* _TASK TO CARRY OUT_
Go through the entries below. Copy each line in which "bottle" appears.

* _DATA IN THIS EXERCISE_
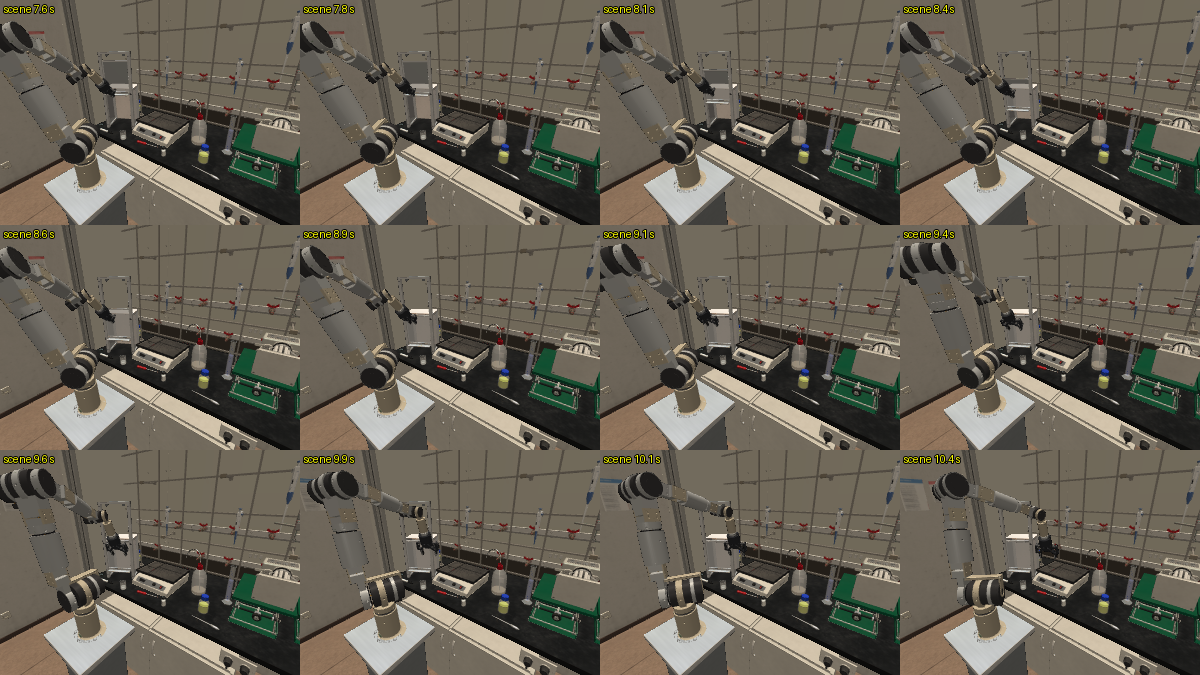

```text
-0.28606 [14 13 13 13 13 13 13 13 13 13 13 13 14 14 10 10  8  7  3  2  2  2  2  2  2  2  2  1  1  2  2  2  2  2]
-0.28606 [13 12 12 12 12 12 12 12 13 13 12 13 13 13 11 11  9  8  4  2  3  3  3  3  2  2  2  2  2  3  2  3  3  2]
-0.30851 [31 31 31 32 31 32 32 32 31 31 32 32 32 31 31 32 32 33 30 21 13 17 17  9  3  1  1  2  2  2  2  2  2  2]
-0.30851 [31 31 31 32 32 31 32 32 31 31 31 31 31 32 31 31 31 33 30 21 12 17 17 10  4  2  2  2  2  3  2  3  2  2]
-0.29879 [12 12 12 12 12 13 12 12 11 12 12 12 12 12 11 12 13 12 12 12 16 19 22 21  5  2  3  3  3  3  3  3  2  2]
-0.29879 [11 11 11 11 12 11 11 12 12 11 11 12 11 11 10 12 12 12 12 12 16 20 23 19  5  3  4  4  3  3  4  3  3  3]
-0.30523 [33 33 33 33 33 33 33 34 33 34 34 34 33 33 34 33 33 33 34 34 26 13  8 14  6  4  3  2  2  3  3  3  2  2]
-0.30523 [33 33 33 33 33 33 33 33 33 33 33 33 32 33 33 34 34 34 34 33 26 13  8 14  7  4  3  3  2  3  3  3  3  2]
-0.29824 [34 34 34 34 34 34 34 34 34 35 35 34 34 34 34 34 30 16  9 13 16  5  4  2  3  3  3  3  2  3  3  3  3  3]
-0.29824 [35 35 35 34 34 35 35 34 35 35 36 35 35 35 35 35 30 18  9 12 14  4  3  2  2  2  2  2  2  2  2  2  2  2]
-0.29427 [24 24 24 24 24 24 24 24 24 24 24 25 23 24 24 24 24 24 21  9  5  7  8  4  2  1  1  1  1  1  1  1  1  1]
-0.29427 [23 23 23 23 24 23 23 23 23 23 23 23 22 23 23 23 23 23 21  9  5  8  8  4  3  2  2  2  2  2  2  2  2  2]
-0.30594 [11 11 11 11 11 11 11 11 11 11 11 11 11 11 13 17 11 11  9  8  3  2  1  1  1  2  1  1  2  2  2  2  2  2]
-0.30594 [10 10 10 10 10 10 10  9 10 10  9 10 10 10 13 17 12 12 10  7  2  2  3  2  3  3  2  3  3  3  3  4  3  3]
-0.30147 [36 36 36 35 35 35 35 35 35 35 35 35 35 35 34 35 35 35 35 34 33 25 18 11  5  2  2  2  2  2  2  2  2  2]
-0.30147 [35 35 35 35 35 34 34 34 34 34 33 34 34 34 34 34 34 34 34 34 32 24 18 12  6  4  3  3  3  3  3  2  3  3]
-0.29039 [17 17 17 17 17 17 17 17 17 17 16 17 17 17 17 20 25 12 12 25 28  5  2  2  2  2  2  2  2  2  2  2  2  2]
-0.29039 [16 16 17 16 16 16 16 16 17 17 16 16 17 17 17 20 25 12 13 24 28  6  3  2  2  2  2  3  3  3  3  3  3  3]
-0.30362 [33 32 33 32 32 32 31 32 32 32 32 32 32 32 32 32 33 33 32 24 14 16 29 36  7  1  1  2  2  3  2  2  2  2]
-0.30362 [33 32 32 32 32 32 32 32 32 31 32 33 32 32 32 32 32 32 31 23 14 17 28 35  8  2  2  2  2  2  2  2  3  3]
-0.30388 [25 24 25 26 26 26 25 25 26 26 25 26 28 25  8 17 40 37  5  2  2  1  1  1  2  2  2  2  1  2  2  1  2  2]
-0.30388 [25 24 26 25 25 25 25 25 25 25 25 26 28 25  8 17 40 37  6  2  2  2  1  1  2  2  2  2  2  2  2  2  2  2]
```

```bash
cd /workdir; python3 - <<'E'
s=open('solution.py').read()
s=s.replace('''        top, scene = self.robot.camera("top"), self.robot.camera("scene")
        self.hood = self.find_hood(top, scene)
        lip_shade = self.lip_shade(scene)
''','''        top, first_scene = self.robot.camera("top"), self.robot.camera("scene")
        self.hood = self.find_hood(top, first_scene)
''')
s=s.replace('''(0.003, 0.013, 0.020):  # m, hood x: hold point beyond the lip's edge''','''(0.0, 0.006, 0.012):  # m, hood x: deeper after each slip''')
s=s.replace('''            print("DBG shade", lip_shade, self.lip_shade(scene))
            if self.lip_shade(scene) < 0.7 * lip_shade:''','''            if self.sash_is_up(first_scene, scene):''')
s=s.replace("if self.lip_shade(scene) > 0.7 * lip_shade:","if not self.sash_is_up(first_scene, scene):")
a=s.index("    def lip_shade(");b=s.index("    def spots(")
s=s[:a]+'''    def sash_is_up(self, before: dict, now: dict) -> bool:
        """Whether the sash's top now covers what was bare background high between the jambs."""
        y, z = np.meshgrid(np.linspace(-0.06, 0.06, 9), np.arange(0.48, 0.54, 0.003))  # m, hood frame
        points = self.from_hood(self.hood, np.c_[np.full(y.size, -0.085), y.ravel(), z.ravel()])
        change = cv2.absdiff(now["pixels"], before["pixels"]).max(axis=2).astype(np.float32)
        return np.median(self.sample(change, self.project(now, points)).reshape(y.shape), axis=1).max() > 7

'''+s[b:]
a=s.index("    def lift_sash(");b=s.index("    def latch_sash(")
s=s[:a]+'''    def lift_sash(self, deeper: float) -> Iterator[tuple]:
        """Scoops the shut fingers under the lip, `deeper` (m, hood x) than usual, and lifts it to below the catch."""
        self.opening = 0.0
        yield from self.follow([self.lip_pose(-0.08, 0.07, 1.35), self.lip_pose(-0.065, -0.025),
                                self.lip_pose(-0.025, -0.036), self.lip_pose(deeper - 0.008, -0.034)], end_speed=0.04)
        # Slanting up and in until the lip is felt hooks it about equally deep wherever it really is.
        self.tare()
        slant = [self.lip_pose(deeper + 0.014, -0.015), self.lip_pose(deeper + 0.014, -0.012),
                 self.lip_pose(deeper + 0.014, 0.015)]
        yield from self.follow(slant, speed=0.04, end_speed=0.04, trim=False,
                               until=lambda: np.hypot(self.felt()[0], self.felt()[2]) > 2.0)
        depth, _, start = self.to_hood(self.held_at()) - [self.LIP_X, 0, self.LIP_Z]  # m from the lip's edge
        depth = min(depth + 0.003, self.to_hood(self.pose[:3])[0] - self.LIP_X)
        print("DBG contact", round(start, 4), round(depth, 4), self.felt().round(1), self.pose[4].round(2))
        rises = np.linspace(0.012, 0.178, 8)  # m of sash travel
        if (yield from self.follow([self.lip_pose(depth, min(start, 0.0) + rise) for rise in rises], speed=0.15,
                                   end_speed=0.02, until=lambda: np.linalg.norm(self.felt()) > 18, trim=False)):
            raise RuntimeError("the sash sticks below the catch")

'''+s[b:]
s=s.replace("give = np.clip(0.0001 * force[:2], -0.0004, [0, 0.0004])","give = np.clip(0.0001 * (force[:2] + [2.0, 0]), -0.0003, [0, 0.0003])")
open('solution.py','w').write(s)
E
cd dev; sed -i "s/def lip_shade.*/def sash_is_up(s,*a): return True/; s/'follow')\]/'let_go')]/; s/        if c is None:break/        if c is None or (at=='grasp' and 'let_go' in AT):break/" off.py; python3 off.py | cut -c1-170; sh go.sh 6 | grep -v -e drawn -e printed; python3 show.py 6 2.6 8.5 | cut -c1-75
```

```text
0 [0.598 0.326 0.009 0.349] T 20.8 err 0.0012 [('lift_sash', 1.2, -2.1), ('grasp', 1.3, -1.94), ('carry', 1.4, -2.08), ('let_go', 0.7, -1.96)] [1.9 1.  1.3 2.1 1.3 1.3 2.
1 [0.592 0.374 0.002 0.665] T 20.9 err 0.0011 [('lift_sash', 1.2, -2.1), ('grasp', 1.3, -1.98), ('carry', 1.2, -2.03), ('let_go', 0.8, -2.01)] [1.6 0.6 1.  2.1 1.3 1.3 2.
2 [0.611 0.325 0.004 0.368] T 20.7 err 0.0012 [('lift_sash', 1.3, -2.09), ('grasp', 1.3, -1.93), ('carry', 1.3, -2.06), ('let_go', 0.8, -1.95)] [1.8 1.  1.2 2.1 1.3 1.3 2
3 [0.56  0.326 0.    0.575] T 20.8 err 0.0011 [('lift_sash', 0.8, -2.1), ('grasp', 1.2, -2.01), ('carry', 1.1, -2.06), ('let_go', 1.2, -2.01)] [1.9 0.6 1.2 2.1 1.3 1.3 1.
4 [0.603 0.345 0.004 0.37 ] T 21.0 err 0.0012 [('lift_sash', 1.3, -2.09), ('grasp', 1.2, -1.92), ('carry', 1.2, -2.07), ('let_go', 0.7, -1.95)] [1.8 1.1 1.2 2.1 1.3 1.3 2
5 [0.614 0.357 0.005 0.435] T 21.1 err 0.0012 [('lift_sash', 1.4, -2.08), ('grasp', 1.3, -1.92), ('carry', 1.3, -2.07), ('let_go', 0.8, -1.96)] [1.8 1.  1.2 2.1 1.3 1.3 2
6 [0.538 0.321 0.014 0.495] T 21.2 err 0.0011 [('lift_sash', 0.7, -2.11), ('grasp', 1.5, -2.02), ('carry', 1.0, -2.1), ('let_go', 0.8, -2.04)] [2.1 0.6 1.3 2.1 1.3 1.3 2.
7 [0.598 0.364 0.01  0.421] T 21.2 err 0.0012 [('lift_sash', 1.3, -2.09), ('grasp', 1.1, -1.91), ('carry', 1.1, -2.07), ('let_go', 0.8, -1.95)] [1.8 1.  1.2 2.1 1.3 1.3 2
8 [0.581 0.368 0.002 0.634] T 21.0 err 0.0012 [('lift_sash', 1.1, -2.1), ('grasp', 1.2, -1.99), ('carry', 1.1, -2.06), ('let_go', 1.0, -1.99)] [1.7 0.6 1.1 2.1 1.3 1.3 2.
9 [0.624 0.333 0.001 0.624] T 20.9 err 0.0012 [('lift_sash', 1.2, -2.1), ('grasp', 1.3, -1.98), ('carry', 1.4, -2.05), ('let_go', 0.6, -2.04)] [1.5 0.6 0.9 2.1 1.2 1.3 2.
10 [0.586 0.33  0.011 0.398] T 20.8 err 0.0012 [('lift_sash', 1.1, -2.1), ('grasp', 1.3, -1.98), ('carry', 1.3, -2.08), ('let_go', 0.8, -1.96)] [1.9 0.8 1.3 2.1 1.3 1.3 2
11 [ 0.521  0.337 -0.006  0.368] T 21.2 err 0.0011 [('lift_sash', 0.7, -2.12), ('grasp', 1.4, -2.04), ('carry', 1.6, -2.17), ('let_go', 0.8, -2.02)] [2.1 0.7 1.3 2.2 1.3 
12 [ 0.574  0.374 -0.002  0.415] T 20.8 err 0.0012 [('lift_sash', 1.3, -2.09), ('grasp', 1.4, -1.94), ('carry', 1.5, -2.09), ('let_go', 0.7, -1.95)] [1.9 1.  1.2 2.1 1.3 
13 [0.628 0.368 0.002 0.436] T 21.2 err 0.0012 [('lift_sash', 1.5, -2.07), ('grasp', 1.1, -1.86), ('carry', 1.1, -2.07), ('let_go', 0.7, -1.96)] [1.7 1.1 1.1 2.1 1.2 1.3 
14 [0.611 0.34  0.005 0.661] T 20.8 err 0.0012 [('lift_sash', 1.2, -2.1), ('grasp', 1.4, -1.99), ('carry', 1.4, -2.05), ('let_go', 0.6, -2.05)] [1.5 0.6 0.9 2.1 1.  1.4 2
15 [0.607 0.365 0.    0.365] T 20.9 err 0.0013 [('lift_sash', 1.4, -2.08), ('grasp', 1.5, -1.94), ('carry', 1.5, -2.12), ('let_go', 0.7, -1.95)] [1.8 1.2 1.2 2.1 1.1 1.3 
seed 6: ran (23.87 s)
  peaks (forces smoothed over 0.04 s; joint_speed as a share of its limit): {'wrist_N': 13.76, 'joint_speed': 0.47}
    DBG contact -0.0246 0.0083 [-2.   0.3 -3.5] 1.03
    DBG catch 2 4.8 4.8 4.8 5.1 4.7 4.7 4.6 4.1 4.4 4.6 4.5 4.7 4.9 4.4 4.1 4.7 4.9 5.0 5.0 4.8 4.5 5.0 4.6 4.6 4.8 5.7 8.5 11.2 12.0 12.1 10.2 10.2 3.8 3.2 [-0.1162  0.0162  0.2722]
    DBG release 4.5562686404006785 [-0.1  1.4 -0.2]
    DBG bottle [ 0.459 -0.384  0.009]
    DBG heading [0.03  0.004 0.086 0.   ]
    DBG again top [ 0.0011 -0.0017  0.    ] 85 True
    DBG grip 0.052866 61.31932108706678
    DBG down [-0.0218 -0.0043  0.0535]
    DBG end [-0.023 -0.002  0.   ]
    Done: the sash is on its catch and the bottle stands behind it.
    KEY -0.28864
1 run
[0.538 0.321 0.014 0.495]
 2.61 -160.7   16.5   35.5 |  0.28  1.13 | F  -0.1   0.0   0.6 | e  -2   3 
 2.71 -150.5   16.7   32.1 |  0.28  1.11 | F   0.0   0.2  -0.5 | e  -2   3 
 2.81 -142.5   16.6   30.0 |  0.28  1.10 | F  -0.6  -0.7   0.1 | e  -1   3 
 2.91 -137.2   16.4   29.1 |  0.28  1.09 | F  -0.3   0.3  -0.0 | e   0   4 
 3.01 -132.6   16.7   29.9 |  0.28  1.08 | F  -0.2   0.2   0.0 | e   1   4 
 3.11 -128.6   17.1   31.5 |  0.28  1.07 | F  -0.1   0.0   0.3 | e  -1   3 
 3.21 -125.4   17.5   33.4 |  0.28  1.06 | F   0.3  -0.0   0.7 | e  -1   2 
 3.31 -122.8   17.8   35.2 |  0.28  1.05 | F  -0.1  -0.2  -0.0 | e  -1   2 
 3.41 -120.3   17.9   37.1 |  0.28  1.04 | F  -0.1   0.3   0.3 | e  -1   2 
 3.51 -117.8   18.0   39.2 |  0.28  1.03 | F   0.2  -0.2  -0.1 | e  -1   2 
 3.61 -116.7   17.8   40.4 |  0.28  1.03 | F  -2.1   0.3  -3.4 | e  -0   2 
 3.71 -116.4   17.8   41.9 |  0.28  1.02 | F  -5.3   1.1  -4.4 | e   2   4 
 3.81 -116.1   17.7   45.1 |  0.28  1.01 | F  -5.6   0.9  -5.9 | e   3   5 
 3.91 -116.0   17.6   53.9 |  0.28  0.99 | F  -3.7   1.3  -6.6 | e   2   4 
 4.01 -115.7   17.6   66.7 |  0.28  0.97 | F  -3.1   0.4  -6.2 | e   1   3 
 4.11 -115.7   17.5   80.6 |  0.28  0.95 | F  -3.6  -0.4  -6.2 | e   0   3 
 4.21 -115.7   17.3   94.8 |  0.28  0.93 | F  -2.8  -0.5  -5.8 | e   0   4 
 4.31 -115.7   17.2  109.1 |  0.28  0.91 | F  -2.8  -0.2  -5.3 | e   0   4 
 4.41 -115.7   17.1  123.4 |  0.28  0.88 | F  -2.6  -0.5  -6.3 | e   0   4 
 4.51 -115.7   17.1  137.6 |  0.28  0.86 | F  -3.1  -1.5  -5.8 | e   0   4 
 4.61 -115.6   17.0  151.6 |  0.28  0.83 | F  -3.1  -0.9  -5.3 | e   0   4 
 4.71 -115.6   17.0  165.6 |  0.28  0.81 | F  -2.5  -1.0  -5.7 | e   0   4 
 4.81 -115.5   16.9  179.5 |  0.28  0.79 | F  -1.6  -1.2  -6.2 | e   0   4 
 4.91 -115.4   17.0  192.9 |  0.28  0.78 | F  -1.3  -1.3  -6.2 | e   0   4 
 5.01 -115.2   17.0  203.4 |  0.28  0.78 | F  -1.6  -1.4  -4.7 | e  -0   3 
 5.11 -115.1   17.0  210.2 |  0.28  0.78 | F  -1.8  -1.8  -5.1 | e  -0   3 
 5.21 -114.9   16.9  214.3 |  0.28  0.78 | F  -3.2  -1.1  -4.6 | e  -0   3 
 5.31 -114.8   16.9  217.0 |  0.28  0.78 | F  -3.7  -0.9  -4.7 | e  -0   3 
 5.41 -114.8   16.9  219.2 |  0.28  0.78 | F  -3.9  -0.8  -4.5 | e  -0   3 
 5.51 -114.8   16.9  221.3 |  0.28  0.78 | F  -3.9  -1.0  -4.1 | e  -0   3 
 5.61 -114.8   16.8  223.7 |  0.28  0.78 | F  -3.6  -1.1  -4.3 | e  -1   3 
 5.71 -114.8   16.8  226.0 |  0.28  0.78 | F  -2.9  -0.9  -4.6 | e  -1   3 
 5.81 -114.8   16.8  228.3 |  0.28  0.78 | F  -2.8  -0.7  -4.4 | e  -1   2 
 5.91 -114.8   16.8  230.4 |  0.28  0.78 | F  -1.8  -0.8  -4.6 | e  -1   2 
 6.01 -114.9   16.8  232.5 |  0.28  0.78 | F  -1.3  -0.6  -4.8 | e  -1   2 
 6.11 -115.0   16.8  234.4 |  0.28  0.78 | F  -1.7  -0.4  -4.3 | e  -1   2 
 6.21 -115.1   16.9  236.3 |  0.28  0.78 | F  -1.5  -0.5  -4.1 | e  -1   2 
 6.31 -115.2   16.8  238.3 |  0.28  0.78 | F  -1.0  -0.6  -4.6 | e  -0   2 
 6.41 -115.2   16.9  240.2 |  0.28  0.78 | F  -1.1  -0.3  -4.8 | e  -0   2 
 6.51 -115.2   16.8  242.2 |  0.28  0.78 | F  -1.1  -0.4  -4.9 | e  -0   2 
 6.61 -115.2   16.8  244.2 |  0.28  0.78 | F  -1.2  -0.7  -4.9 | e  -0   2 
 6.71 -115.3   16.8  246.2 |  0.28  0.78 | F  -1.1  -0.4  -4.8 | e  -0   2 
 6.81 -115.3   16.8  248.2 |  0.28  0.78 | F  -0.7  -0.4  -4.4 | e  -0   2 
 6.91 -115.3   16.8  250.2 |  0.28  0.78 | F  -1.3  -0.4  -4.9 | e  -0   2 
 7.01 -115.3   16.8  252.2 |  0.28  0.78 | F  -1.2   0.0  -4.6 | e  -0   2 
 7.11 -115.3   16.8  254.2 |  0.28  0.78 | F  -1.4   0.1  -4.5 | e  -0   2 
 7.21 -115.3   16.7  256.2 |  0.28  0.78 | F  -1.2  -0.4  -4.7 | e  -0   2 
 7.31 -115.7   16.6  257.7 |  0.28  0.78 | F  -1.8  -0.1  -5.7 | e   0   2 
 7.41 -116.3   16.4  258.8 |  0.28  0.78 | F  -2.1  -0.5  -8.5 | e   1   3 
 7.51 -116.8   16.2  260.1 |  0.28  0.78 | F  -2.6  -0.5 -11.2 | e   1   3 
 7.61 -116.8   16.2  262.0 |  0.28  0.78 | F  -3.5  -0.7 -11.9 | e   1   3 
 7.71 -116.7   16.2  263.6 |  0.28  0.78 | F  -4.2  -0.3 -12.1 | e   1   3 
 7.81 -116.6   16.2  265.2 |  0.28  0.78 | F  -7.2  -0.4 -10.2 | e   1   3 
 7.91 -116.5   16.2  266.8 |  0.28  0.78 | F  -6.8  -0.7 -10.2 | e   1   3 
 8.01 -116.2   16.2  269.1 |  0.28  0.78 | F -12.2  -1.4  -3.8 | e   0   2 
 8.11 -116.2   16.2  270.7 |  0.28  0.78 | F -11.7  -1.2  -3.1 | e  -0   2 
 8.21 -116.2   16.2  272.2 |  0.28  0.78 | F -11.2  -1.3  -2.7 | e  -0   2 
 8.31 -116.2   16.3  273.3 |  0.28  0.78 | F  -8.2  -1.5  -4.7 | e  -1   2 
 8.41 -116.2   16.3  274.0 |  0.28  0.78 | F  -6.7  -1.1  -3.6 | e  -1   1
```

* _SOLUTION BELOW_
    DBG bottle [ 0.459 -0.384  0.009]
    Done: the sash is on its catch and the bottle stands behind it.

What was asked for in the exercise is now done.